Exclusive Interview : Dr. J.J. Kelly Shares How to Build Awareness of Your Emotional Experiences

Dr. J.J. Kelly, The Punk Rock Doc, is a licensed clinical psychologist, emotional intelligence skills training expert, and bestselling author of The Holy Shit Series. J.J. is also the CEO & Founder of UnorthoDocs, Inc., a punk alternative to traditional psychotherapy. Dr. Kelly and the unortho “docs” live their lives with the belief that global healing is achieved by teaching people the skills to like themselves

After 16 years of passionately working in the current system of the mental health profession and seeing the systemic sexism, racism, homophobia, ableism, narcissism and elitism…Dr. J. J. wanted nothing more than to burn it all down.

Then she decided to redirect her outrage into building something new based on love, laughter, and teaching emotional intelligence – because she believe that global healing is achieved by teaching people the skills to like themselves, or as she always say….Happy People Act Right.

A huge thank you to BIPOC leaders that have paved the way by creating movements based on JOY AS RESISTANCE. Dr. J. J. hope she can contribute, use her white privilege productively and inclusively, and make you proud. “No one is free until we are all free.” – Martin Luther King, Jr.

I’m fascinated and I want to know more about the “Get Real” program. What is it? 

It evolved from dialectical behavior therapy, which I’ve been teaching in different forms since 2004, and I did therapy, psychotherapy, psychoeducation for 20 years. But now the “Get Real” program is an eight-week program that distills the DBT modules, mindfulness skills, distress tolerance skills, emotion regulation skills, and interpersonal effectiveness skills.

You learn all kinds of tools and skills for when you get emotionally activated so you can continue to behave according to your values.

Wait a minute, though. We all have a problem; we all have trauma, so where do we start to get to work with you? A lot of people are stuck with themselves and they’re not reaching out. How can we get out of our own way and seek help?

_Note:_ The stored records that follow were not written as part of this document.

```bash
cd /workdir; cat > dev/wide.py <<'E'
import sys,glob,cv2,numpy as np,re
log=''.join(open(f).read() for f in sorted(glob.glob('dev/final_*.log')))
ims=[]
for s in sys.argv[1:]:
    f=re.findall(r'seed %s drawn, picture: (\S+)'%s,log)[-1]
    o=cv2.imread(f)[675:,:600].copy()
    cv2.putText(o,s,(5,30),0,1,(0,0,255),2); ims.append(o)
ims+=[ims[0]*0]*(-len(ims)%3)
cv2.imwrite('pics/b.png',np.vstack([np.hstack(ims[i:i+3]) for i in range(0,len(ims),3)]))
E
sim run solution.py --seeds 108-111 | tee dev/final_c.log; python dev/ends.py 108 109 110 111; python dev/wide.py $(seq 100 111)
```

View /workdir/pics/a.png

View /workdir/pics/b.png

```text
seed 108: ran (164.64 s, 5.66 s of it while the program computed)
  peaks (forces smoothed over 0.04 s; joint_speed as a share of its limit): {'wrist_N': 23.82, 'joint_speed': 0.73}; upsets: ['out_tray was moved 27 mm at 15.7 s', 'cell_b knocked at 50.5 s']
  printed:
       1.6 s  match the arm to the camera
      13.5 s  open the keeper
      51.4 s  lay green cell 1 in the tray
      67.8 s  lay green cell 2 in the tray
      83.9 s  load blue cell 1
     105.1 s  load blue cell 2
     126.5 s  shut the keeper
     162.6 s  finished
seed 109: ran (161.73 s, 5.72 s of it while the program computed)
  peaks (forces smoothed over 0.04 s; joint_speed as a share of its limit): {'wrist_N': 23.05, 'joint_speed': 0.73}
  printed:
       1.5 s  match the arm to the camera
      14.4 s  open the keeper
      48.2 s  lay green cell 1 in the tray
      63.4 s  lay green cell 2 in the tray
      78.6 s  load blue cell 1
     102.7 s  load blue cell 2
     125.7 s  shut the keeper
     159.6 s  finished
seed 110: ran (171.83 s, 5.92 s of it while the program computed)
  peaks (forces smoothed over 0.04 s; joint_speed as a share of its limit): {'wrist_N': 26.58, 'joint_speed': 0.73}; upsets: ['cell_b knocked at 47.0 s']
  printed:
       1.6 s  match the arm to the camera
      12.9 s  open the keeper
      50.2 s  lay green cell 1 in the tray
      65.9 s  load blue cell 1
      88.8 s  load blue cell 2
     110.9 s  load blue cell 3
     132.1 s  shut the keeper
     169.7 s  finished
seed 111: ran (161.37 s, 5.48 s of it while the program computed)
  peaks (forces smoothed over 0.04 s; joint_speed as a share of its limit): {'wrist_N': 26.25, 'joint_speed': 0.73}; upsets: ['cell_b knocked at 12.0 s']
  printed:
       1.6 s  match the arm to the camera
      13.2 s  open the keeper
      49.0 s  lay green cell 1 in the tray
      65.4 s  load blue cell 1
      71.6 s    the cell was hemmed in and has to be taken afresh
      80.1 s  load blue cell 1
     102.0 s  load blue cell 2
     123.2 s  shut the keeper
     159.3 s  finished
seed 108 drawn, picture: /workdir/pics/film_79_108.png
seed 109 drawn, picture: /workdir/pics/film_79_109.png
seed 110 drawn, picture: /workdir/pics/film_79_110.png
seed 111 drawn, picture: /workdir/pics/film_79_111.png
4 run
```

The psych stuff is less stigmatized now post-pandemic; that’s maybe the one benefit of a very terrible situation. It really illuminated the fact that nobody has any emotional intelligence skills, and we better get some because if it ever happens again, we’re going to kill our family.

And it’s already happened a lot. 

Yeah, and a lot of self-medicating behaviors, day drinking, overworking, and Netflix binging. All these things went way up during the pandemic because people didn’t know how to cope, and it’s understandable. Where do we learn the skills? Nobody teaches us. That’s my whole thing. Why isn’t it taught in schools?

I’m from Thailand, and growing up, I was just trying to figure out how to find food and not even thinking about that.

But a lot of kids here, their life is so convenient, that’s what I see. But we have bigger problems than the kids in third-world countries, mentally and emotionally speaking. 

I don’t know if it’s bigger. It’s different, and teen suicide is through the roof. So that needs to be addressed.

But my whole thing, too, is it’s not just about keeping the kid or keeping the client alive. Dr. Marshall Anahan says, “Build a life worth living.” That’s kind of at the core of DBT. And increasing one’s capacity to experience joy. That’s kind of what it’s all about.

Do you help younger teens and their families or adults as well?

Yeah, I get a lot of CEOs and executives. That seems to be getting more popular. Emotional intelligence, EQ, it’s got to be corporate made into something clever. 

Especially Silicon Valley, which is near where I live, and it’s a lot of talk about EQ. More talk than actual practice, in my opinion. But there are companies around the States and around the world that are genuinely interested in a work-life balance and not just saying that, but the practical steps to make that happen. 

Do you believe in work-life balance?

Of course. 

What does it look like for you?

I think it’s a lot of laughing in your daily life. 

I need to improve more on that. 

Yeah, you work very hard, and I come from that too. It was a real struggle to embrace concepts like surrender. I’m just used to fighting my way through things in my lifespan. And so, to actually embrace this idea of trusting and surrender, that has been work.

But anything new is scary, and we can do anything that we want. And I have a lot more of just doing nothing, and that recharges me on a level that’s hard to quantify. I can just see it play out in my life. 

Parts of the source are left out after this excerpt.